Forget WTI, Play Crude With This Oil ETF (BNO) - Leveraged ETFs
21 Dicembre 2011 - 12:01PM
Zacks
In what was yet another strange year for oil, prices for the
vital commodity moved across the board throughout 2011. WTI crude
surged in the first four months of the year only to tumble
throughout the summer, reading a low below $77/bbl. in early
October. After this nadir, WTI took off; gaining about $20/bbl.
before experiencing some volatile trading to close out the year.

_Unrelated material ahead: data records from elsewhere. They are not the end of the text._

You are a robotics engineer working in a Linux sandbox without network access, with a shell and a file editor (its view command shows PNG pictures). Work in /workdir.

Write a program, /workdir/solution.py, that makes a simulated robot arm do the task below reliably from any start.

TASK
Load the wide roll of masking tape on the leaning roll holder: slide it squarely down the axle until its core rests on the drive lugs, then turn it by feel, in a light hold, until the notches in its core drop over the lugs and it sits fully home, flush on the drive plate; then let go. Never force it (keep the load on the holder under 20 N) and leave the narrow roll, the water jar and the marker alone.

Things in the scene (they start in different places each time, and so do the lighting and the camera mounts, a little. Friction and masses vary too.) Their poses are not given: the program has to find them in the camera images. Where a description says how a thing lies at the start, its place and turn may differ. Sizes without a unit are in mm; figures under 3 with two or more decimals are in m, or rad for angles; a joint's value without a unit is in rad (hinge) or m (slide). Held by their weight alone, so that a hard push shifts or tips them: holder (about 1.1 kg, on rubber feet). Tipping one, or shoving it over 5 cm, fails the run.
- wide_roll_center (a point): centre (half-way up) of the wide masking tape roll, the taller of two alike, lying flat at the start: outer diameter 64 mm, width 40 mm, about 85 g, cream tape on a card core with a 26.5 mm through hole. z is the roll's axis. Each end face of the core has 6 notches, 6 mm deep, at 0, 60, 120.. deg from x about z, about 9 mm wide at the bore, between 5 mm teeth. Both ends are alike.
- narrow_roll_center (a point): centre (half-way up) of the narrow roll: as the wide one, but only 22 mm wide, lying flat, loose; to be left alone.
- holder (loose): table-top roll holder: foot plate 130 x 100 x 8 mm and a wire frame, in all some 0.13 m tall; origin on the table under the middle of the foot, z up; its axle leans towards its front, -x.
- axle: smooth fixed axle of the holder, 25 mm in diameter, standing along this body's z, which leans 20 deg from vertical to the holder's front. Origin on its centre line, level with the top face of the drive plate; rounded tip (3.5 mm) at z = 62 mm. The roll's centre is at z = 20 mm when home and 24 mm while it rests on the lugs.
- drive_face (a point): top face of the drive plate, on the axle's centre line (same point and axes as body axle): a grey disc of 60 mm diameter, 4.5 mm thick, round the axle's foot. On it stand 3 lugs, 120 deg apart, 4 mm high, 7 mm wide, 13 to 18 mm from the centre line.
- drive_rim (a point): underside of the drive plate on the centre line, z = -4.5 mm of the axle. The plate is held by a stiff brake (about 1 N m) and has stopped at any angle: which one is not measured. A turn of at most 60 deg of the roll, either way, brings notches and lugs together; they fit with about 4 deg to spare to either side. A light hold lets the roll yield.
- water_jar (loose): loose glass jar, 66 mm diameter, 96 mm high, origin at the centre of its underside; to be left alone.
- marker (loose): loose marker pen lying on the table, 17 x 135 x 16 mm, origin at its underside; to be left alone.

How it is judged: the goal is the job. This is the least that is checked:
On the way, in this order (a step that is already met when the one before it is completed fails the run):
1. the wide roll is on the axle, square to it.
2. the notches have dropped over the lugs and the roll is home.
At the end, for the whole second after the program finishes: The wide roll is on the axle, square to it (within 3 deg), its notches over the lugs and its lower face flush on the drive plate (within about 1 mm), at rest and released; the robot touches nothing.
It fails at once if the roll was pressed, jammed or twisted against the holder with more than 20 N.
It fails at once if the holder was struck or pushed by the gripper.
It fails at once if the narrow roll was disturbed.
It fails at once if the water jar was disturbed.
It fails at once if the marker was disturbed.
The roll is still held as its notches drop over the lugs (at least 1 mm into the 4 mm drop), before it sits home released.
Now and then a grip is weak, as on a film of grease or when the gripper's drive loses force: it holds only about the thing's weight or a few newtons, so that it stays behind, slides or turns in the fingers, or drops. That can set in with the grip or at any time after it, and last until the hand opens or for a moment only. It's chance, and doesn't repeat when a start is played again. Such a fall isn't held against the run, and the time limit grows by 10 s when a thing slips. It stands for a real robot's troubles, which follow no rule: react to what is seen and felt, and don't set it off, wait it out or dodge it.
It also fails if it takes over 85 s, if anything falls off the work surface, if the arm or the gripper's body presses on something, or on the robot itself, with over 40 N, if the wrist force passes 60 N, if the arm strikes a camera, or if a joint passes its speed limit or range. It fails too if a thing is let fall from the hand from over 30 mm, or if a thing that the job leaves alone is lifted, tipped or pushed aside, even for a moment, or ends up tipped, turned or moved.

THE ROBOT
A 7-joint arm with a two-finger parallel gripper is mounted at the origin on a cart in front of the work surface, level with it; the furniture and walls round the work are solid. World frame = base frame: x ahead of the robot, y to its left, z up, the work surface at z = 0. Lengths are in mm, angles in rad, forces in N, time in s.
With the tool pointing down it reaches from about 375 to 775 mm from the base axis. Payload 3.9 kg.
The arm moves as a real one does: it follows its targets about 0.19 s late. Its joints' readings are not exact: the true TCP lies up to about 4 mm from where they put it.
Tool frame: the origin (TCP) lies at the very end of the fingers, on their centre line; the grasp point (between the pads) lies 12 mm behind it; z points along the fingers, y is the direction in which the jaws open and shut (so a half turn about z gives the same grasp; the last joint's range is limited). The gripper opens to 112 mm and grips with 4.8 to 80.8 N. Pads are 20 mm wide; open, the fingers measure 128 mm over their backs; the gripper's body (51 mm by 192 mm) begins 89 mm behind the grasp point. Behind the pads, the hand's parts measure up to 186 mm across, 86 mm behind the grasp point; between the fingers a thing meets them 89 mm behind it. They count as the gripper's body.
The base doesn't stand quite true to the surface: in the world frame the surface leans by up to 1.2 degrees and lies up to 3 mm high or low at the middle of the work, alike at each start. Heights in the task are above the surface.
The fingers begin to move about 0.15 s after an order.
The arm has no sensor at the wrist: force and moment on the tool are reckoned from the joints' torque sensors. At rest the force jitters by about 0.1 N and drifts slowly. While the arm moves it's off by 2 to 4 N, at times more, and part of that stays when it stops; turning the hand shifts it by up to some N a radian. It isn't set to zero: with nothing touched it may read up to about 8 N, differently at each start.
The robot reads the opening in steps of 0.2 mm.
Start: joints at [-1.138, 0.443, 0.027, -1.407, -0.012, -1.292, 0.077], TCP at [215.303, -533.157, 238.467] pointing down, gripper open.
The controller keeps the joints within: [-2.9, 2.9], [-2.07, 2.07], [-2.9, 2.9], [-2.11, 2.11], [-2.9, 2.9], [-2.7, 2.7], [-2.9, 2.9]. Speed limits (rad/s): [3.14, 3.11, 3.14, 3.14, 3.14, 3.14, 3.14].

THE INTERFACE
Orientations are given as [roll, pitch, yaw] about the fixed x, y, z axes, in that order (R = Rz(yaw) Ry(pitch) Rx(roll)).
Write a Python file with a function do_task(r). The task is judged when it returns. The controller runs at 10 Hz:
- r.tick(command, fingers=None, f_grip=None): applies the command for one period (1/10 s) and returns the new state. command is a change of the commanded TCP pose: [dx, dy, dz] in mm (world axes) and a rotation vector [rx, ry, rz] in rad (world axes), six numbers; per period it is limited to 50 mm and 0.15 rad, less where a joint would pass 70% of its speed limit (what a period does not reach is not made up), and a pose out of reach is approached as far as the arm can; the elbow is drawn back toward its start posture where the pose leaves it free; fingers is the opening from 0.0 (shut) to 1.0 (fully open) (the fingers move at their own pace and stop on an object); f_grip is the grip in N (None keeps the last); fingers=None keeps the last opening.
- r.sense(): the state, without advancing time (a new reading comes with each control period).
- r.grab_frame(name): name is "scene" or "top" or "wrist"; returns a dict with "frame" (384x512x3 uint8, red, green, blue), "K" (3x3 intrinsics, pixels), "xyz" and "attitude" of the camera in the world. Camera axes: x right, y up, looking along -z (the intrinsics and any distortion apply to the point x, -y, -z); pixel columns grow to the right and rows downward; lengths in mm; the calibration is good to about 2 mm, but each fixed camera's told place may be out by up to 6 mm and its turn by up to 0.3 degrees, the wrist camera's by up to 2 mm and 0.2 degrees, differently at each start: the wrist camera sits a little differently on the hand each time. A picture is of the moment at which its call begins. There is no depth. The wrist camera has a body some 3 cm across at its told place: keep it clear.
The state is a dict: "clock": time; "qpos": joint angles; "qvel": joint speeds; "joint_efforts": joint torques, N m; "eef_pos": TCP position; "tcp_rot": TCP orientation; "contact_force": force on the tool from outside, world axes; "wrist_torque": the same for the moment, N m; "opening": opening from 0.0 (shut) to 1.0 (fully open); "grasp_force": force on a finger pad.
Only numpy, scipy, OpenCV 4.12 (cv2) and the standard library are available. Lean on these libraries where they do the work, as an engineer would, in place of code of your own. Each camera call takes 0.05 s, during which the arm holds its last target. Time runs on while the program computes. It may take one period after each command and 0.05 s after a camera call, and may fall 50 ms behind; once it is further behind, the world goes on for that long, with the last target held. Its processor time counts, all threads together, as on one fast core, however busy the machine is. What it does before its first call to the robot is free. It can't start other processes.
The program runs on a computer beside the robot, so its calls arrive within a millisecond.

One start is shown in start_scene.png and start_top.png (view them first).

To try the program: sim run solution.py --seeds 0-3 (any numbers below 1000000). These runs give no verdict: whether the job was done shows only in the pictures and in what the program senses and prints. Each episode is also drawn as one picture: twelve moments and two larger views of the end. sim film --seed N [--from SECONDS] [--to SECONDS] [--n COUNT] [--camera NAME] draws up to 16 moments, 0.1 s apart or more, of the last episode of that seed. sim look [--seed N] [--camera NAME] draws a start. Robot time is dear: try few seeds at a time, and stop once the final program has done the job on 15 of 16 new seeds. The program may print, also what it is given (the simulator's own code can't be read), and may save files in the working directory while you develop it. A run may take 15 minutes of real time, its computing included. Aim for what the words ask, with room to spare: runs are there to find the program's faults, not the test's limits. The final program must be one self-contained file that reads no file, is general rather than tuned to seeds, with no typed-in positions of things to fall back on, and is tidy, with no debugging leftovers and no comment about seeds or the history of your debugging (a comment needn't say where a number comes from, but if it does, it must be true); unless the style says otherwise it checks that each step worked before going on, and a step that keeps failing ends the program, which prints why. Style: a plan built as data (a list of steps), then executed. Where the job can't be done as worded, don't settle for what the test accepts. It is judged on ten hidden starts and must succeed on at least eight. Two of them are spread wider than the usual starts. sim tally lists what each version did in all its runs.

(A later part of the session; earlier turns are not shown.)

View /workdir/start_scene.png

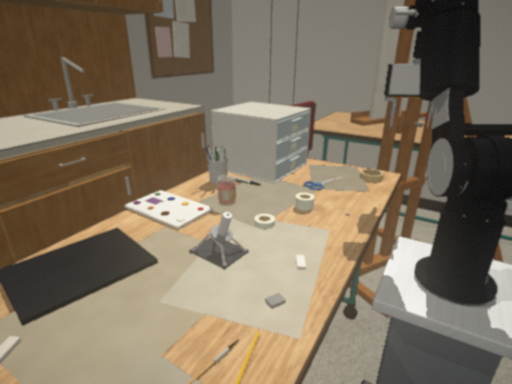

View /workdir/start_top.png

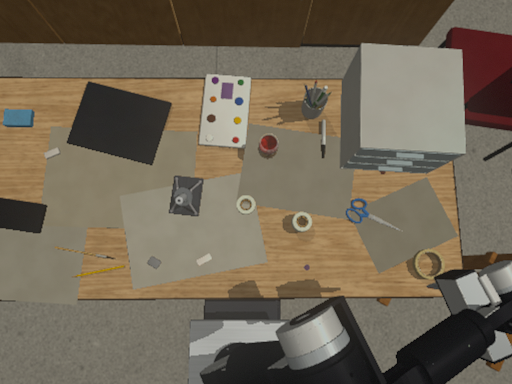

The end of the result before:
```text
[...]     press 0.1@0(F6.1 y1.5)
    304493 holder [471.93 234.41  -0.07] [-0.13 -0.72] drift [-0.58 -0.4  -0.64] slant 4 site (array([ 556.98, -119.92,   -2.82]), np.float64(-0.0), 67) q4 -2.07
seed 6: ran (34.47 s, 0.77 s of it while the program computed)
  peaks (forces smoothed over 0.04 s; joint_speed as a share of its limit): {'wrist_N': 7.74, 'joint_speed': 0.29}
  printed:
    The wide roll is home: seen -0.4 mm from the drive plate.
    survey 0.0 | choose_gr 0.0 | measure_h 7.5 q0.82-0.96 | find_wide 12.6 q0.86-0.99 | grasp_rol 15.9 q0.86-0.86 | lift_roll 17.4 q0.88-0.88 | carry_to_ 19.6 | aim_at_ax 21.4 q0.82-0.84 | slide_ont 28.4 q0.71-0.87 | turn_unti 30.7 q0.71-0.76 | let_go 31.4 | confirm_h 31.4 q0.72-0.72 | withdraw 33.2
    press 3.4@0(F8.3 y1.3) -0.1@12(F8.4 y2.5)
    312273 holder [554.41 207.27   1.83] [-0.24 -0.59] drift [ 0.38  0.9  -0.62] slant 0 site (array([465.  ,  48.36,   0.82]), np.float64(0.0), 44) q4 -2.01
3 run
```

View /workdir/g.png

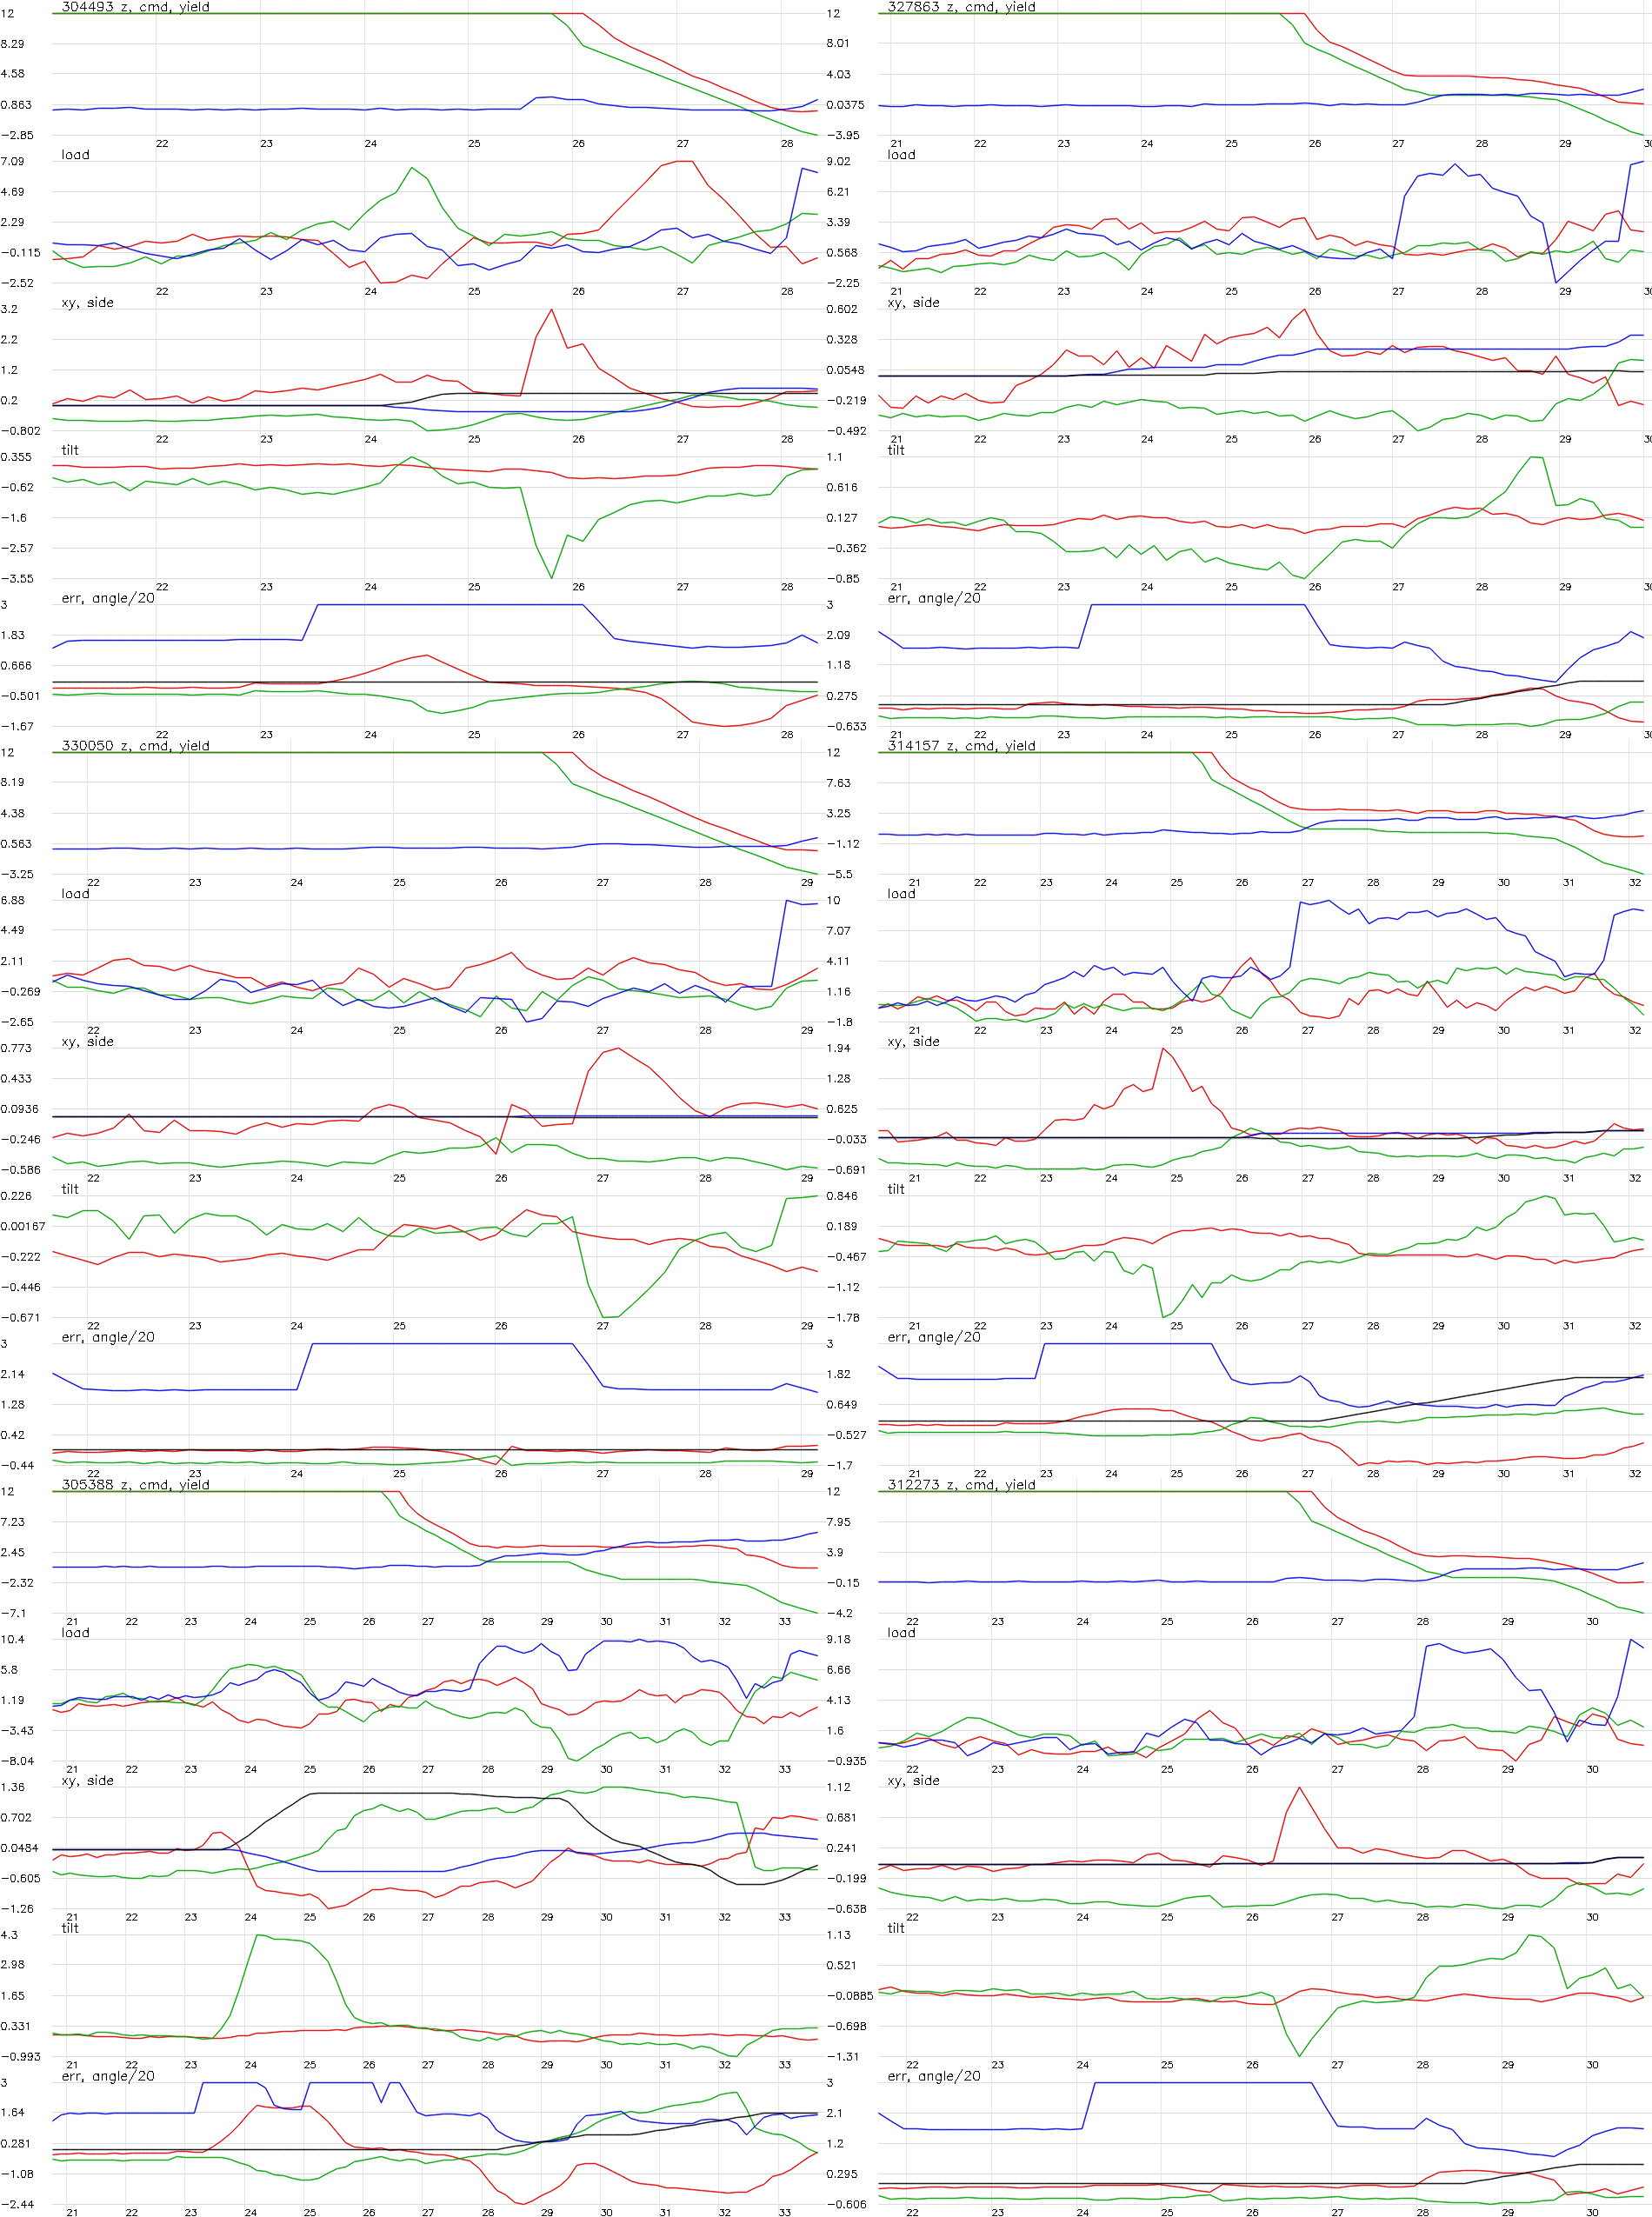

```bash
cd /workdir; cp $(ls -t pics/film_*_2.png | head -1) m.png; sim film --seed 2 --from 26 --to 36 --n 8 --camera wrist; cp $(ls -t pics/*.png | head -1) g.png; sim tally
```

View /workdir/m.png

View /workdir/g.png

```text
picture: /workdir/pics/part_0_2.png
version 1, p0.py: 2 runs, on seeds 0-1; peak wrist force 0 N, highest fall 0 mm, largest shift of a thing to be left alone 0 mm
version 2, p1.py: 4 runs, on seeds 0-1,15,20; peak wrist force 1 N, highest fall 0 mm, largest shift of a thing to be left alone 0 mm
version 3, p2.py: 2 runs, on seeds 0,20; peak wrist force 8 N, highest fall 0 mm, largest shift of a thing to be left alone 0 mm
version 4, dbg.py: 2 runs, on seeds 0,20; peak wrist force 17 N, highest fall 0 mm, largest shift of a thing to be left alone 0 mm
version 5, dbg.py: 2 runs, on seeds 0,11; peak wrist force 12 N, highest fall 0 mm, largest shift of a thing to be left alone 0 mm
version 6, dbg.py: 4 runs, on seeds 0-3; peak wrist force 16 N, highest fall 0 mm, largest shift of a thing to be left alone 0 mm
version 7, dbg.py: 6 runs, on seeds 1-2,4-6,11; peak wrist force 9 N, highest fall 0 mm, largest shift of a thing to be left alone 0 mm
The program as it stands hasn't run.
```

Yet while crude oil saw wild swings, it was nothing compared to
what investors saw in the fuel’s cousin across the Atlantic, Brent
oil.
This type of oil, which is usually extracted from the North Sea,
generally trades at a discount to its WTI counterpart. This is
largely due to Brent being a heavier version that has more sulfur
which is generally not as prized as the slightly sweeter and
lighter West Texas Intermediate variety. However, this has reversed
in recent months as geopolitical tensions in North Africa and
concerns over other supply regions pushed prices for this type of
oil to fresh highs even though WTI was pretty much flat (see Is
USCI The Best Commodity ETF?).
While some thought that this divergence would begin to disappear
now that the Libyan situation has been resolved, this has not been
the case. Brent has kept its premium over WTI and in some cases,
the level has actually strengthened to where it was a few months
ago. This situation has led Brent oil to outperform WTI so far this
year and to give the commodity its highest average price since the
benchmark was first tracked. In fact, analysts expect prices for
Brent crude to average close to $111/bbl. for the year, crushing
the previous high of $97/bbl. which was set just three years ago.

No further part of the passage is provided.